I hope you have a good weekend, and I was wondering if you've had time to try out the Omelette tip yet, and whether you found it worked better?

Zest :-)

TheAwfulToad profile image
TheAwfulToad in reply toZest

That's a very good article. I like Kendrick's writing and that one outlines the biochemistry very clearly. The only bit I'd take issue with is his remark about all ingested fats going straight into storage. This is true enough when there are high levels of circulating insulin, but generally speaking, chylomicrons are unpacked during transit through capillaries and most cells (notably, your heart and skeletal muscle) are capable of burning the glycerol and fatty acids released during this process. Some fat also ends up going back to the liver where it is converted into ketone bodies, which will be used by those few cells that can't utilize fatty acids directly. On a low-carb diet, this is the fate of a good fraction of consumed dietary fat.

You know what - I just made an omelette an hour ago and completely forgot the egg-white separation thing. I'll give it a go next time!

Cooper27 profile image
Cooper27Administrator

I was going to do a related post on this actually, so thanks!

I was listening to something the other day, on the craziness of dietary advice. Doctors tell us to cut back on red meat, like steak and pork, that we should eat lots of oily fish and salad with olive oil instead. Oh, and swap lard for healthier fats, like coconut oil.

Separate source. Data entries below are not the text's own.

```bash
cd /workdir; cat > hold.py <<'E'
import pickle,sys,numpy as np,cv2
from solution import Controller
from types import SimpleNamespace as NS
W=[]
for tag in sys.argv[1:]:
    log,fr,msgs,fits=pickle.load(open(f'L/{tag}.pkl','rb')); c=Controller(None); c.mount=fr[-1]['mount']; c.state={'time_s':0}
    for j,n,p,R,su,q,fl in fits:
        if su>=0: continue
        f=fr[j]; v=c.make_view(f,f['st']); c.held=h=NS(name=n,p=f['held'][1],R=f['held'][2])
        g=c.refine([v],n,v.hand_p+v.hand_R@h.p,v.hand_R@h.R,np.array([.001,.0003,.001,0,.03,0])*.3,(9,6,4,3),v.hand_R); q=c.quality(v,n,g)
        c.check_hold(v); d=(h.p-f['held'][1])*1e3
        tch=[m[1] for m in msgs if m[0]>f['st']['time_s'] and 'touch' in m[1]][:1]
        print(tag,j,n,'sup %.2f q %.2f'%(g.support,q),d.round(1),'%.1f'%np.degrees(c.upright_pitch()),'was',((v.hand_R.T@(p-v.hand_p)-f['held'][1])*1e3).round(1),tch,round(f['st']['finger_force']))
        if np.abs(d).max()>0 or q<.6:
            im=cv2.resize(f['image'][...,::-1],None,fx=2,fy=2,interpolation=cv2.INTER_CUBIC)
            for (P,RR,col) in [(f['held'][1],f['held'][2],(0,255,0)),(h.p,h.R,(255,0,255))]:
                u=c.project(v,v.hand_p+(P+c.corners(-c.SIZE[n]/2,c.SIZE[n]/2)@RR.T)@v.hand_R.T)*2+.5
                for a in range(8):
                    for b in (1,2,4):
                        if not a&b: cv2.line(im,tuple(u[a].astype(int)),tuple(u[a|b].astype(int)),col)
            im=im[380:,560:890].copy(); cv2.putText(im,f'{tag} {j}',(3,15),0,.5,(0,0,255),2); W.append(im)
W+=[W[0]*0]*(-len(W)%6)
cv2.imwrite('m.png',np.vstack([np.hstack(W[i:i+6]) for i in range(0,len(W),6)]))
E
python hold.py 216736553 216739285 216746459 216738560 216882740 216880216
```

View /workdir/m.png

A sirloin steak has 2.1g of saturated fat, while mackerel has 3.3g. 2tbsp of olive oil on your salad will give you 3.8g of saturated fat, yet we're given the impression we can free-pour the stuff!

Lard is apparently only 39% saturated fat, while coconut oil is 96%.

I also heard the original study saying food cholesterol was bad, was based on an animal study (rabbits). They wanted to see what happens if you feed an animal that eats no cholesterol, food based cholesterol. Not surprisingly, feeding rabbits a diet of meat and eggs,made them very sick, so they concluded it must make humans sick too!

I start to lose faith in dietary associations, when I hear things like that!

TheAwfulToad profile image
TheAwfulToad in reply toCooper27

They'll usually tell you to swap lard for "low fat" spreads, which drives me nuts. All fats have to be disassembled into fatty acids and a monoglyceride so that they can pass out of the small intestine; on the "other side", they're reassembled into triglycerides. Low-fat spreads and lard both contain a similar ratio of saturated and unsaturated fatty acids (that's why low-fat spreads have about the same texture as lard). At the point they enter your bloodstream, they've been transformed into very similar things. So the question is ... why not just eat lard? Is it really likely that a synthetic fat is more healthful than a natural one? I think Sagan's Law applies here: extraordinary claims demand extraordinary evidence.

But yeah .. the rabbit study. I know that one. Absolutely incredible that anyone took it seriously.

EDIT: here's the numbers for Stork margarine:

SFAs 27%

MUFAs 50%

PUFAs 23%

and for lard:

SFAs 40%

MUFAs 50%

PUFAs 10%

Cooper27 profile image
Cooper27Administrator in reply toTheAwfulToad

Just daft, isn't it?

They also explained that plant sterols artificially lower cholesterol in the body. The body treats sterols like it treats cholesterol, so your body can have quite high cholesterol as far as it's concerned (as a combo of cholesterol and sterols), but plant sterols aren't detected by the blood test, so on paper, your cholesterol looks good.

Redspot profile image
Redspot

Wow......

You certainly deserve.......

First to do no harm!

This is frightening stuff from a respected body.